Она плавит сургуч над огоньком свечи, прижимает к алой лужице печать — герб ее отца, щит с шестью palle [55].

Затем откладывает готовое письмо в сторону и, оглядываясь через плечо, снова лезет в ящик стола. На сей раз достает квадратик tavola, которую сама выстругала и отшлифовала на прошлой неделе. Взвешивает дощечку в руке, проводит красным мелком сверху донизу, рисует узкую прямую полосу. Колонна. Рядом появляется треугольник и постепенно приобретает голову и руки, становится силуэтом.

Лукреция толчет красители, смешивает их с капелькой масла. Берет тонкую кисть и рисует красивое лицо в форме сердечка, тонкую шею, маленький подбородок, опущенные мечтательные глаза. За женщиной она изображает едва заметный силуэт мужчины, скрытый в синей тени; он слегка наклонен к первой фигуре, и на его лице читается нежность.

Законченная миниатюра размером с ладонь и радует, и пугает. Лукреция долго рассматривает ее, пока краска не высыхает, а черты пары не застывают на полотне навсегда: мужчина подается к возлюбленной, а ее лицо сияет скрытой радостью.

Лукреция проверяет кончиком пальца, действительно ли высохла краска, и внезапно луна прячется за облачком тумана, испуганная получившимся творением.

Она вновь озирается: вдруг дверь открыта и Альфонсо заглядывает через плечо? Потом берет кисть с жесткой щетиной, обмакивает в зеленовато-коричневый, оттенок густого леса, и размашистыми движениями накрывает картину тьмой, стирает возлюбленных, хоронит их под слоем краски. Исчезает платье женщины, рука мужчины, их лица, колонна.
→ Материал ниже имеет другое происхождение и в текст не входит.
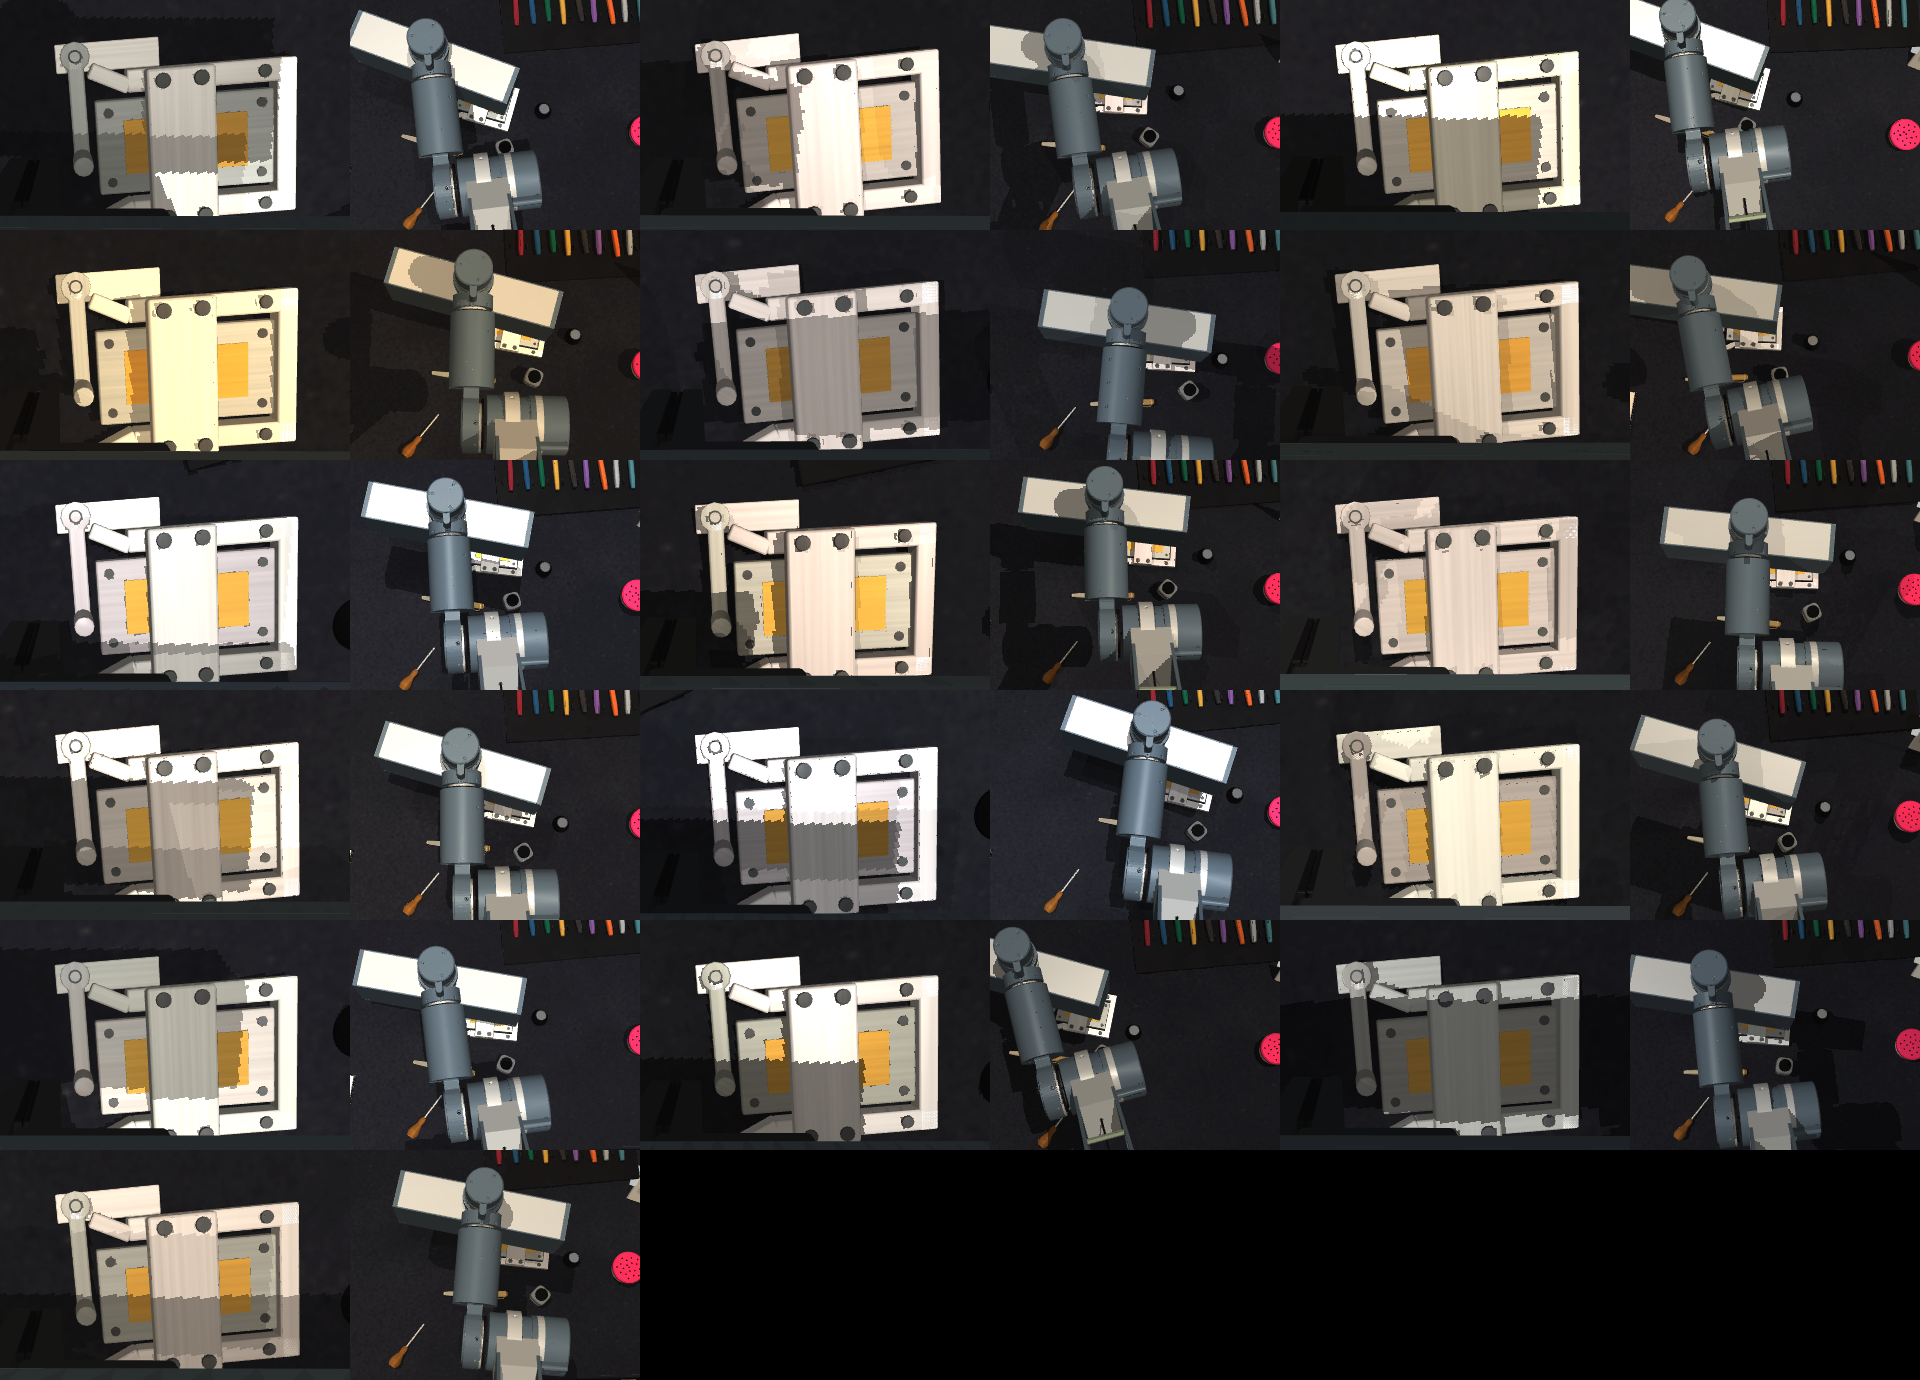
За считаные мгновения от них не остается ничего, они безвозвратно скрыты, и напоминают о них только маленькие бугорки на краске, подобные камешкам на дне озера.

Лукреция вытирает кисти, наводит порядок на столе, прислоняет теперь уже чистую tavola к вазе, гасит свечу и, убедившись, что не осталось никаких следов, возвращается в постель.

Дела Альфонсо в castello остаются для Лукреции загадкой, она знает лишь, что здесь у него гораздо больше забот, чем в delizia. Он встает рано, упражняется, обычно в компании Леонелло и двух-трех юношей; они уезжают на охоту или занимаются фехтованием во дворе. Потом муж идет в свой кабинет, читает письма, пишет ответы и наказы, выслушивает просьбы, отдает приказы гвардии, секретарям, чиновникам, советникам, политикам, архитекторам, кардиналам и канцелярии; неустанно и упорно укрепляет свою власть над регионом. Эмиссары, придворные, военные и послы день-деньской приходят и уходят. Если работы слишком много, Альфонсо обедает у себя. Эмилия передает новости: заместителям секретаря сказали конюхи, а им — стражники, а им — слуги с кухни, а им — служанки, что Альфонсо разослал шпионов во все уголки своего региона и соседних тоже, и в провинции дела идут относительно мирно, а вот при дворе — другое дело.

Лукреция не видит мужа целыми днями. Раз-другой он переглянется с ней на ходу, хмурый и строгий, окруженный чиновниками, или помашет, выезжая из ворот на усталой лошади, когда Лукреция гуляет по лоджии, или наспех попрощается утром, уходя из ее покоев.

Раз в день, говорит Альфонсо, он заходит в часовню на нижних этажах — не столько помолиться или исповедаться, сколько послушать, как хоровой дирижер репетирует с evirati. Этот дирижер — один из лучших мире, австриец из Вены, каждое утро по два часа занимается с учениками вокальными упражнениями и гармонической импровизацией. А по вечерам они репетируют выбранные Альфонсо номера для приемов. Ему нравится молча сидеть и слушать: проясняется ум и на душе становится спокойнее. Если нужно принять какое-то трудное решение — политическое, финансовое, семейное, — репетиция в часовне помогает собраться с мыслями.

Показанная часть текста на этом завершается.